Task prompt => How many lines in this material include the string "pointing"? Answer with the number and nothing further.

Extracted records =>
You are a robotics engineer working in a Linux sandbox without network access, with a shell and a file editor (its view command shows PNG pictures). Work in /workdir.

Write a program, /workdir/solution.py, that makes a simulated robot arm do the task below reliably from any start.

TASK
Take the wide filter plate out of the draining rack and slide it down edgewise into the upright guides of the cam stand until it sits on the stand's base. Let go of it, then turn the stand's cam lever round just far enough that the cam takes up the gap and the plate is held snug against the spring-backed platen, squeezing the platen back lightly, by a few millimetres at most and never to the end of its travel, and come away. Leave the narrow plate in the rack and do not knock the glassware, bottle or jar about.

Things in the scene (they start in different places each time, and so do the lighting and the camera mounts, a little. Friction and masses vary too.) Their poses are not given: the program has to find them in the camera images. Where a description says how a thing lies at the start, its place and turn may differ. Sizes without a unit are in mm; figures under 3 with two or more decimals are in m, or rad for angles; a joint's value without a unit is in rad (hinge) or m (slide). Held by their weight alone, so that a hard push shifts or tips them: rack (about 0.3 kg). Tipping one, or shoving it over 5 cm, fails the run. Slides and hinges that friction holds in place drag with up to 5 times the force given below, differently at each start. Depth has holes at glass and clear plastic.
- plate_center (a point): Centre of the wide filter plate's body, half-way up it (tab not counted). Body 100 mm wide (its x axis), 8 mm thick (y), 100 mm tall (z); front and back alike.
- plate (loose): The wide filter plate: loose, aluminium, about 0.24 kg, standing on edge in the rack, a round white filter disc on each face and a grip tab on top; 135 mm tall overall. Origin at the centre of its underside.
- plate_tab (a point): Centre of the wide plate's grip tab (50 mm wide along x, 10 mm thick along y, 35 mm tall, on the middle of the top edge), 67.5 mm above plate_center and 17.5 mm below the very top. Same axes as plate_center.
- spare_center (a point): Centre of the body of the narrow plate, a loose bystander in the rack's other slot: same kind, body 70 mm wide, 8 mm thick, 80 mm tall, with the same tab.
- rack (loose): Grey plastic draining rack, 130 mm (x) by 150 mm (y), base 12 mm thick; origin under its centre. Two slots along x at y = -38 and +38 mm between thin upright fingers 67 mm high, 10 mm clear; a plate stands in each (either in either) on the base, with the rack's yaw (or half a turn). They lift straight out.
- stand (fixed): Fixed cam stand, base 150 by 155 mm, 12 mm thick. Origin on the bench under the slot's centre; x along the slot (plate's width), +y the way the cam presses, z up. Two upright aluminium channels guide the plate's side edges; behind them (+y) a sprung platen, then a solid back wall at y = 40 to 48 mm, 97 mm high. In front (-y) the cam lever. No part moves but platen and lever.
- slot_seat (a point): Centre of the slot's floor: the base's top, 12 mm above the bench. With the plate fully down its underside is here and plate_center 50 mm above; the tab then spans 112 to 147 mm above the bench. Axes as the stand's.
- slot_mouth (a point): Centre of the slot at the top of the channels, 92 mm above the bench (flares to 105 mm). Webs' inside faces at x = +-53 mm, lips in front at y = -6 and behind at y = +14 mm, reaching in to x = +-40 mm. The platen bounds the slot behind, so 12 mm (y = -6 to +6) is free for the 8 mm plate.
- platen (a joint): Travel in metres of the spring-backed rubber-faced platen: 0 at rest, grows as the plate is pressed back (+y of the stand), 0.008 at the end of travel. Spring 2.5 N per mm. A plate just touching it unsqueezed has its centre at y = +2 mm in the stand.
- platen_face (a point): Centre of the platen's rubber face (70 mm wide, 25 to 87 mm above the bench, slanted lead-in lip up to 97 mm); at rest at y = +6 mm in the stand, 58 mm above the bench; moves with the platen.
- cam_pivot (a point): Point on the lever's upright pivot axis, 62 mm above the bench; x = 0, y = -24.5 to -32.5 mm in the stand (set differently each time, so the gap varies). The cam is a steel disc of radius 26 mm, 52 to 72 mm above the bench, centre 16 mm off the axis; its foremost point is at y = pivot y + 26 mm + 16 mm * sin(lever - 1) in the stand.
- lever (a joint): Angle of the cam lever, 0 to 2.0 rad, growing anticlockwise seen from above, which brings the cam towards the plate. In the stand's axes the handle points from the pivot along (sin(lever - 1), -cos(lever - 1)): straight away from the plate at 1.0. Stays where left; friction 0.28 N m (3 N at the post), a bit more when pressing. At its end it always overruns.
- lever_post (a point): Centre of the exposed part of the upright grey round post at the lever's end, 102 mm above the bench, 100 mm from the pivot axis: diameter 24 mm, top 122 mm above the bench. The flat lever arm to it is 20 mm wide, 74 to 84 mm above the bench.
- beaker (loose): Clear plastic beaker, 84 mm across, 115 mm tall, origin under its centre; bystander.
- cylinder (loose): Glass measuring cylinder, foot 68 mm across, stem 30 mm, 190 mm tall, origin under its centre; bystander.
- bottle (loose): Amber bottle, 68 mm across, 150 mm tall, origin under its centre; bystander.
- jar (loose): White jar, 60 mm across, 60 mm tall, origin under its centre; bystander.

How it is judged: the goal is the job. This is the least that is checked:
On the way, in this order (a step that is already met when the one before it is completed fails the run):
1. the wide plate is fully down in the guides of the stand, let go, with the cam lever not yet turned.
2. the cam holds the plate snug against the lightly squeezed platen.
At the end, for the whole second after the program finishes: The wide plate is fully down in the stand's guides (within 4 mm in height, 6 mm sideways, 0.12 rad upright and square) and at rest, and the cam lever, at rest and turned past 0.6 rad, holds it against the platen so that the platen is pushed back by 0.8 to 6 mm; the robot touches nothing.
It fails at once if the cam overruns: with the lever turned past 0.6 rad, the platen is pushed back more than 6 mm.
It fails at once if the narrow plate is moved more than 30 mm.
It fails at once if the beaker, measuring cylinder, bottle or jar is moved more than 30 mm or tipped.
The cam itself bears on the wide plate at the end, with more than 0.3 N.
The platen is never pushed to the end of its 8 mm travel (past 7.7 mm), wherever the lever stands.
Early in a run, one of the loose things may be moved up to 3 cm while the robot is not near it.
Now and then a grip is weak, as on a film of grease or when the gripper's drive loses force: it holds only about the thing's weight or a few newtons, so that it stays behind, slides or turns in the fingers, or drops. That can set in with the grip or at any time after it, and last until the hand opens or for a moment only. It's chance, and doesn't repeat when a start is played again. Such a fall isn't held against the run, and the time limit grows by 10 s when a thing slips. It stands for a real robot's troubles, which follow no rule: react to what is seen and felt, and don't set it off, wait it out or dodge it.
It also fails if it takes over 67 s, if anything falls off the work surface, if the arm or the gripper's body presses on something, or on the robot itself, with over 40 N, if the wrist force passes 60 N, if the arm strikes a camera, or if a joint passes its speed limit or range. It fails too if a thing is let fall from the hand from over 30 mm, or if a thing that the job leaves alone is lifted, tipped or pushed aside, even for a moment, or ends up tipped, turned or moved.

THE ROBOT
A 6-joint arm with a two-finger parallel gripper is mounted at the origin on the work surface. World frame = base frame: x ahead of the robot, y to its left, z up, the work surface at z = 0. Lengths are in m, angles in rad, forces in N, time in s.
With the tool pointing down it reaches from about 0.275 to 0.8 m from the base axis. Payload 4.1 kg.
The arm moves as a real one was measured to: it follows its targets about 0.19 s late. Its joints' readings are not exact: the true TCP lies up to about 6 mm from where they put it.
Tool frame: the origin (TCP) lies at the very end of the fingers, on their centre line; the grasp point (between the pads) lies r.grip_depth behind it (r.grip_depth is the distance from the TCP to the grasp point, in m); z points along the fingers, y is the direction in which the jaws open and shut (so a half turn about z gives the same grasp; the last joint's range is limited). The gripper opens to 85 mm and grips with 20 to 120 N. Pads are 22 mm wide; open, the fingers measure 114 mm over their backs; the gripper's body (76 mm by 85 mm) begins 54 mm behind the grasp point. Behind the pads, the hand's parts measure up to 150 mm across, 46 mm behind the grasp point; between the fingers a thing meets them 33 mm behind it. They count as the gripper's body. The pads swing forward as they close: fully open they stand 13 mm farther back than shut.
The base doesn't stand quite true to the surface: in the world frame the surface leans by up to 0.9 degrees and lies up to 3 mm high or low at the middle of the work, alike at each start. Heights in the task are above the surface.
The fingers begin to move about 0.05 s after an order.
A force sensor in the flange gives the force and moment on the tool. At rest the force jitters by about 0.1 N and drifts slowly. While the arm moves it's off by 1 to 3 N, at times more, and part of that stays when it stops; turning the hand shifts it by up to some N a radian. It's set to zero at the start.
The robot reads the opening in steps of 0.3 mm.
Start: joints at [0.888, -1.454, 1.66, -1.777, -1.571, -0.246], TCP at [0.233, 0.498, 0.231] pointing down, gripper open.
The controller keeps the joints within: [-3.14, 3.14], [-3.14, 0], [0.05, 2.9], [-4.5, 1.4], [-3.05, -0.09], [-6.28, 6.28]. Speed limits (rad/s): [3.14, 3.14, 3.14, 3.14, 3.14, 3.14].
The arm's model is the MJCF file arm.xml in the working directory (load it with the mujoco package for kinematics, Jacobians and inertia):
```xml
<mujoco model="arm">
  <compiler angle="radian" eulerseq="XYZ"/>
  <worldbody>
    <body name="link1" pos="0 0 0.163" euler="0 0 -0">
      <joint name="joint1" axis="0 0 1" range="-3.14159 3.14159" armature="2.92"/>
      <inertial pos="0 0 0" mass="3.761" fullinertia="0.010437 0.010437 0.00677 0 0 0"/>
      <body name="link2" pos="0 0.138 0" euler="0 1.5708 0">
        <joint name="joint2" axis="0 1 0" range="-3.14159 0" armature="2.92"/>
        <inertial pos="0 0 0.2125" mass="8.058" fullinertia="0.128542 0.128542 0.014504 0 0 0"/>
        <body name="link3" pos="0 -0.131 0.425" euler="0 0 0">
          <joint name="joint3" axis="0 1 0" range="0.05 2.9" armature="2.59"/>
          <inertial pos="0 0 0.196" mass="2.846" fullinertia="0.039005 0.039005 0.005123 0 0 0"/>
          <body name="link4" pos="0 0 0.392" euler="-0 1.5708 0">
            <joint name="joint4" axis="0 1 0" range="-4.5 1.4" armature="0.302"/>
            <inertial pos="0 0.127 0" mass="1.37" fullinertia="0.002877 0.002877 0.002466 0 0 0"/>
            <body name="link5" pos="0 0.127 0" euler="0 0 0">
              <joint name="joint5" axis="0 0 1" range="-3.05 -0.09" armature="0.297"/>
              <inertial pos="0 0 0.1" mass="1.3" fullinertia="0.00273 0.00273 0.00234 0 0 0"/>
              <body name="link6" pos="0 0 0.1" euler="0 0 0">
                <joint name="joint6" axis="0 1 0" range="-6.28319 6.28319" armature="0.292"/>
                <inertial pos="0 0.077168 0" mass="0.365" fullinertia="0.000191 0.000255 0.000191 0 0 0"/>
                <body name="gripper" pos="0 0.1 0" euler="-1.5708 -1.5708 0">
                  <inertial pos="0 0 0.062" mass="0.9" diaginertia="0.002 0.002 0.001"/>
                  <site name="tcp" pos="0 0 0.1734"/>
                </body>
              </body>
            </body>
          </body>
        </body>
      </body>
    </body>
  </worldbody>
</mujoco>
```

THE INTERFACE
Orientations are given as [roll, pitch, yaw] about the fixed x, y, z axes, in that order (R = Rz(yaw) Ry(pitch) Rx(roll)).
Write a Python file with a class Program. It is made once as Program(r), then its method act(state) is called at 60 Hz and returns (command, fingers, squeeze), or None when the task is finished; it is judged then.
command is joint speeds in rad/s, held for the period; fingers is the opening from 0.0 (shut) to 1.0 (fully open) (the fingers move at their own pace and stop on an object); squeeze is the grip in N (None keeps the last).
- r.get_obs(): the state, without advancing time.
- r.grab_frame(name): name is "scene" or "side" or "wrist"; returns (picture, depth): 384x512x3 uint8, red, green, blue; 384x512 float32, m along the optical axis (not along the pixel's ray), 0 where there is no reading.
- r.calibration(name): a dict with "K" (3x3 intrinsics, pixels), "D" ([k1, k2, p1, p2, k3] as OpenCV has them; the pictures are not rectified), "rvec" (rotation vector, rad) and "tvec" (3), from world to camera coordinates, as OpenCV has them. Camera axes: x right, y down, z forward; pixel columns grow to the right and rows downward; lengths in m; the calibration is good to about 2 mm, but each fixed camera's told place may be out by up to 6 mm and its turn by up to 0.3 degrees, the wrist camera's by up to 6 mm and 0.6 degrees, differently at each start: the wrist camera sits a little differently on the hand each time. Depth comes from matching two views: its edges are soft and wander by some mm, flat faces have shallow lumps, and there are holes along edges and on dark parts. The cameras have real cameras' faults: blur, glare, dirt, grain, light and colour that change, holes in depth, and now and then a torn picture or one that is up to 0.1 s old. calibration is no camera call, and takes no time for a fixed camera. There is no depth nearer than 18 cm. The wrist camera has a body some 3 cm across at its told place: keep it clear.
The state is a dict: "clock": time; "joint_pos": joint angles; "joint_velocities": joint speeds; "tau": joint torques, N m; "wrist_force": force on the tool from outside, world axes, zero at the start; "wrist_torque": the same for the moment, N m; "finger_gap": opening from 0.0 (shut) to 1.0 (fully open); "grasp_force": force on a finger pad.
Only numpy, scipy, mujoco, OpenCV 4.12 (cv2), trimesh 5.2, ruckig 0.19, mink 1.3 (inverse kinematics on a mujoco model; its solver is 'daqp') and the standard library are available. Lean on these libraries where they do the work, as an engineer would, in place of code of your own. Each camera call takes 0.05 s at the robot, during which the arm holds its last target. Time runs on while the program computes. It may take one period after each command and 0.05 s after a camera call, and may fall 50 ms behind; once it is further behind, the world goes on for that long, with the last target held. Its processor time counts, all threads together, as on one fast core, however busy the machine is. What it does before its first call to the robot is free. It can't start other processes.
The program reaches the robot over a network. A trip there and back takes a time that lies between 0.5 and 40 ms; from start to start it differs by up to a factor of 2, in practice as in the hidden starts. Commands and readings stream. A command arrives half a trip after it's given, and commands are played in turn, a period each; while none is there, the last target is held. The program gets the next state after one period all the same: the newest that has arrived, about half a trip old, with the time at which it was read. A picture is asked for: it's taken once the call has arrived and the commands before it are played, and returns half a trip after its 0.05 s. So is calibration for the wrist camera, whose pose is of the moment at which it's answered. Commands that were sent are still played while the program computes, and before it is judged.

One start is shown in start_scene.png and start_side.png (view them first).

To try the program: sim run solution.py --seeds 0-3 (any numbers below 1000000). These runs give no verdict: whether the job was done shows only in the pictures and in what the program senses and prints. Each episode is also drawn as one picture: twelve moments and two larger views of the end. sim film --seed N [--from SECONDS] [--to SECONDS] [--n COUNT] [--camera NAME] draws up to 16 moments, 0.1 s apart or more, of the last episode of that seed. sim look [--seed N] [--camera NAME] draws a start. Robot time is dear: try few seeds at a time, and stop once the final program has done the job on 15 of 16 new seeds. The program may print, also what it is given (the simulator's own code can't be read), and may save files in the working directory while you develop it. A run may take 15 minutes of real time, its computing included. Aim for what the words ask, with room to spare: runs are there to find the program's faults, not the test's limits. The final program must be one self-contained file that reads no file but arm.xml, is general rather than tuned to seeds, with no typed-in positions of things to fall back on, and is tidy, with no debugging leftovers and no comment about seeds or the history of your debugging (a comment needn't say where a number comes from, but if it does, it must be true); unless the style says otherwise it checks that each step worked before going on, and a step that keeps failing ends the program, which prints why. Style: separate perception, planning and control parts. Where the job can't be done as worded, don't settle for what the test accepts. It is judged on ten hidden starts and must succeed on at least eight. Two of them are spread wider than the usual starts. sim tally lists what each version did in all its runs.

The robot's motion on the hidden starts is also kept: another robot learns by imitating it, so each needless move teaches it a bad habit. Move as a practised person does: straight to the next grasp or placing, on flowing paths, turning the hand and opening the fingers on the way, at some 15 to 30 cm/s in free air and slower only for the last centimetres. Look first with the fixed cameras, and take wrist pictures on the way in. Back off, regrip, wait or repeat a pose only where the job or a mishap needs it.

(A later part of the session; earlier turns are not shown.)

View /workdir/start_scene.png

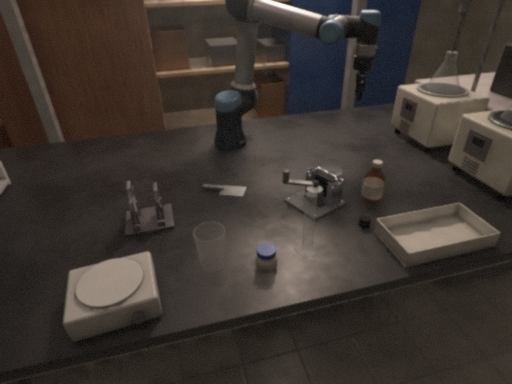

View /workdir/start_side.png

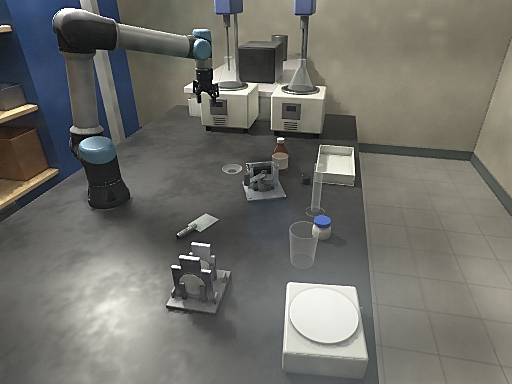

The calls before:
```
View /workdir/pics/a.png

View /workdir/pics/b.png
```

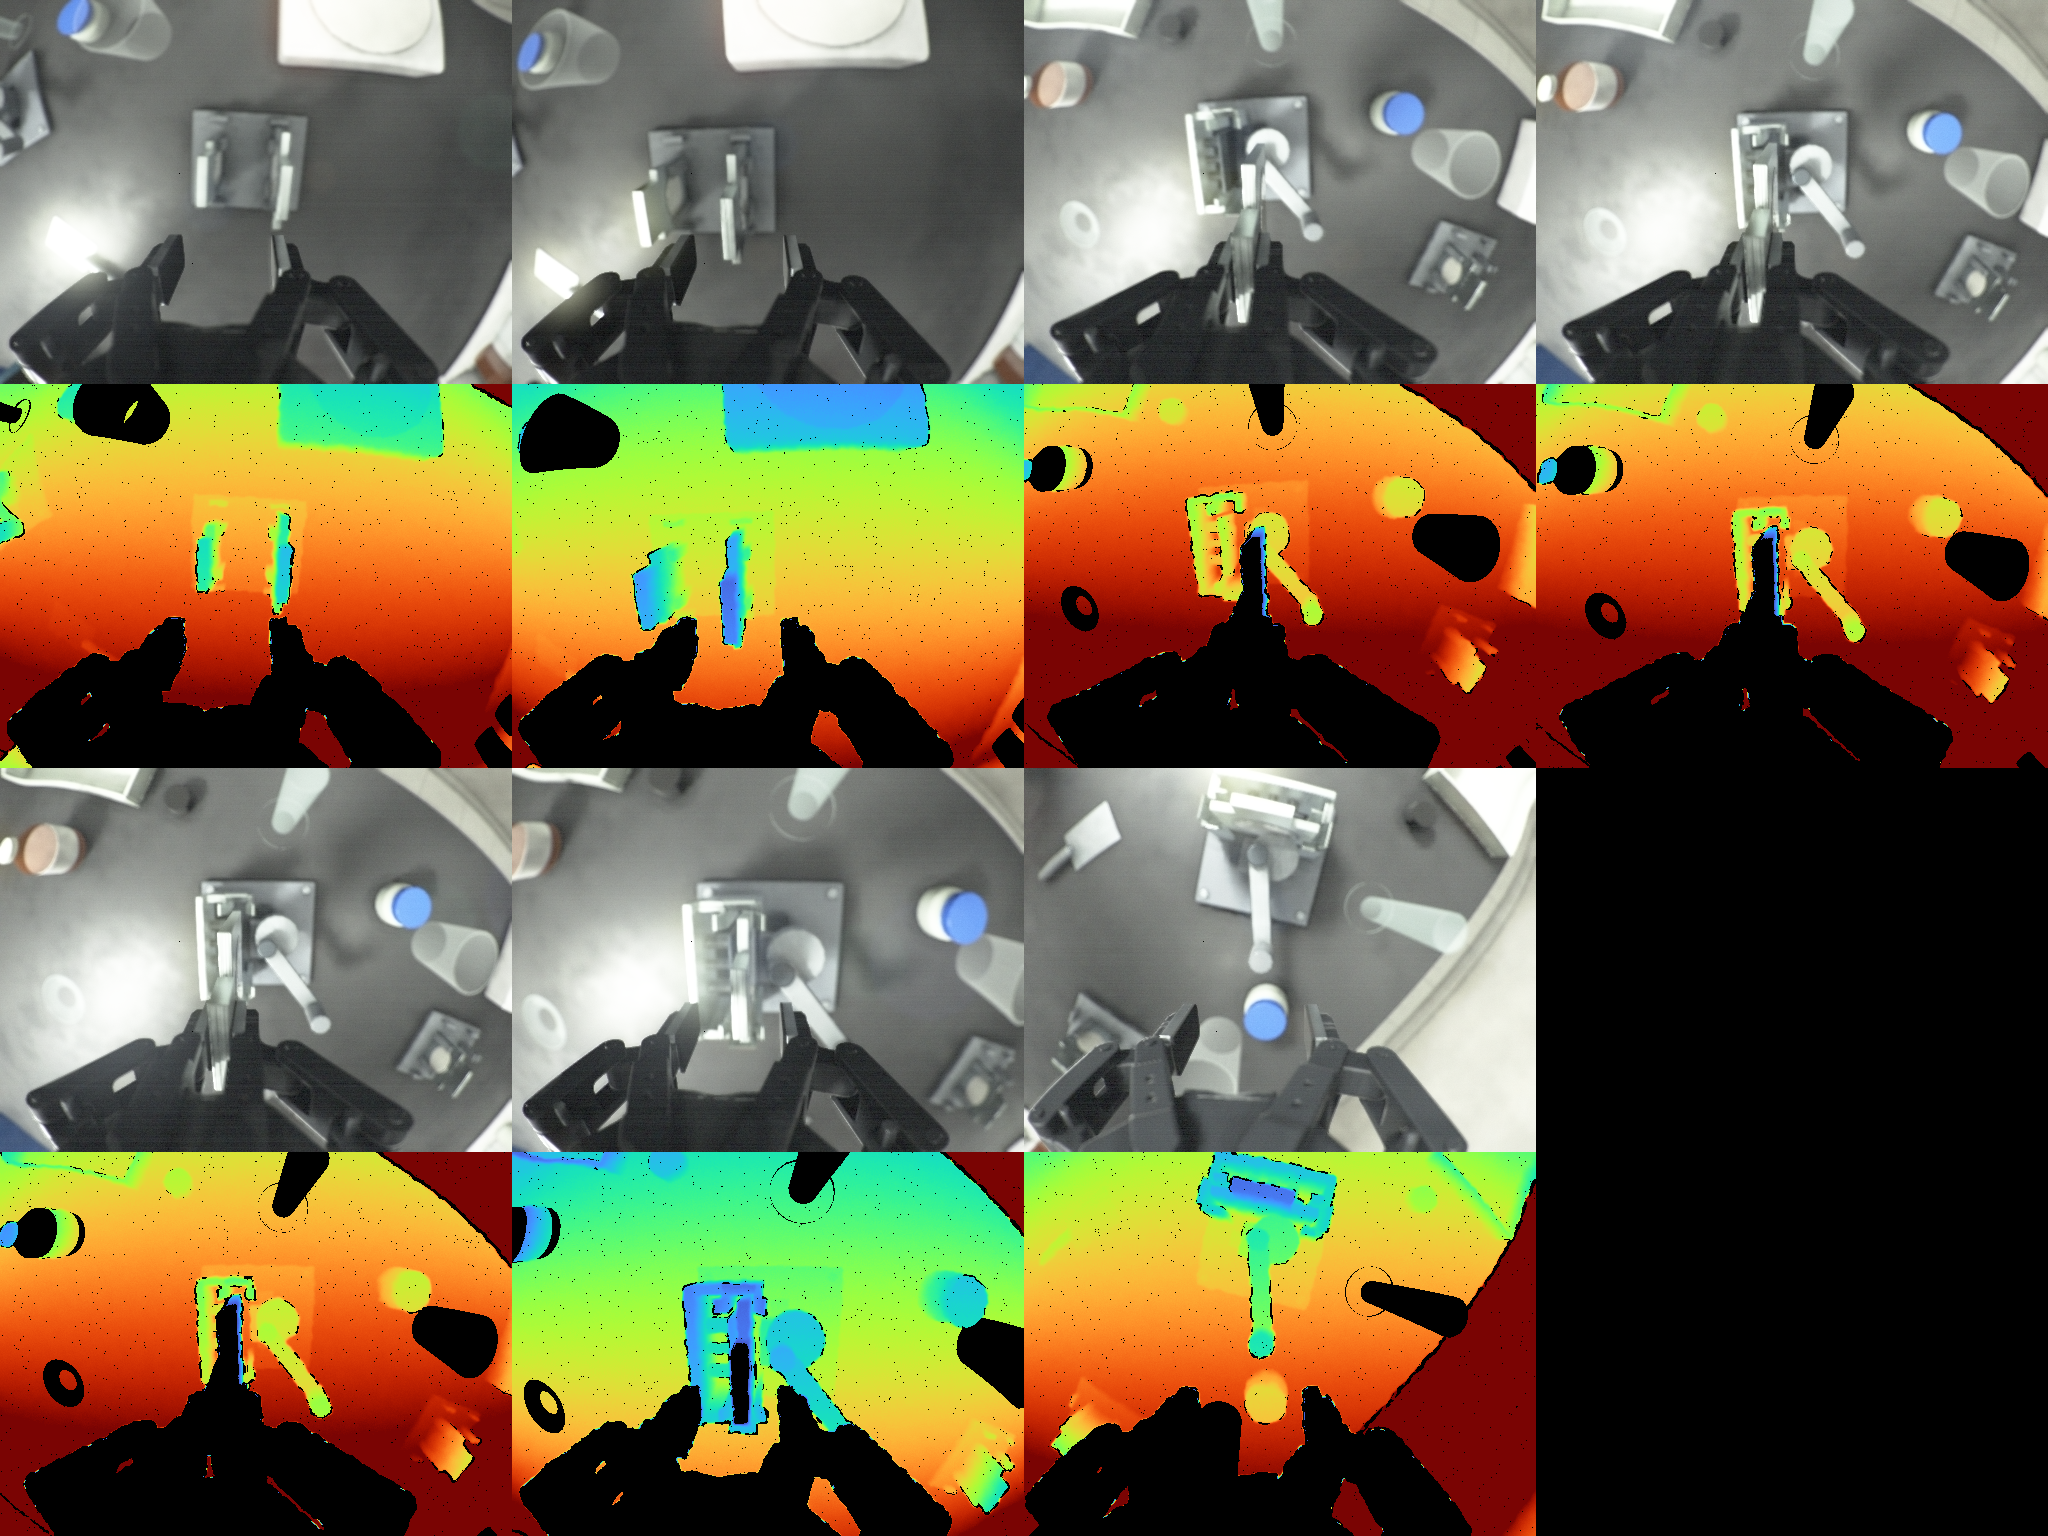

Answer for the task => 2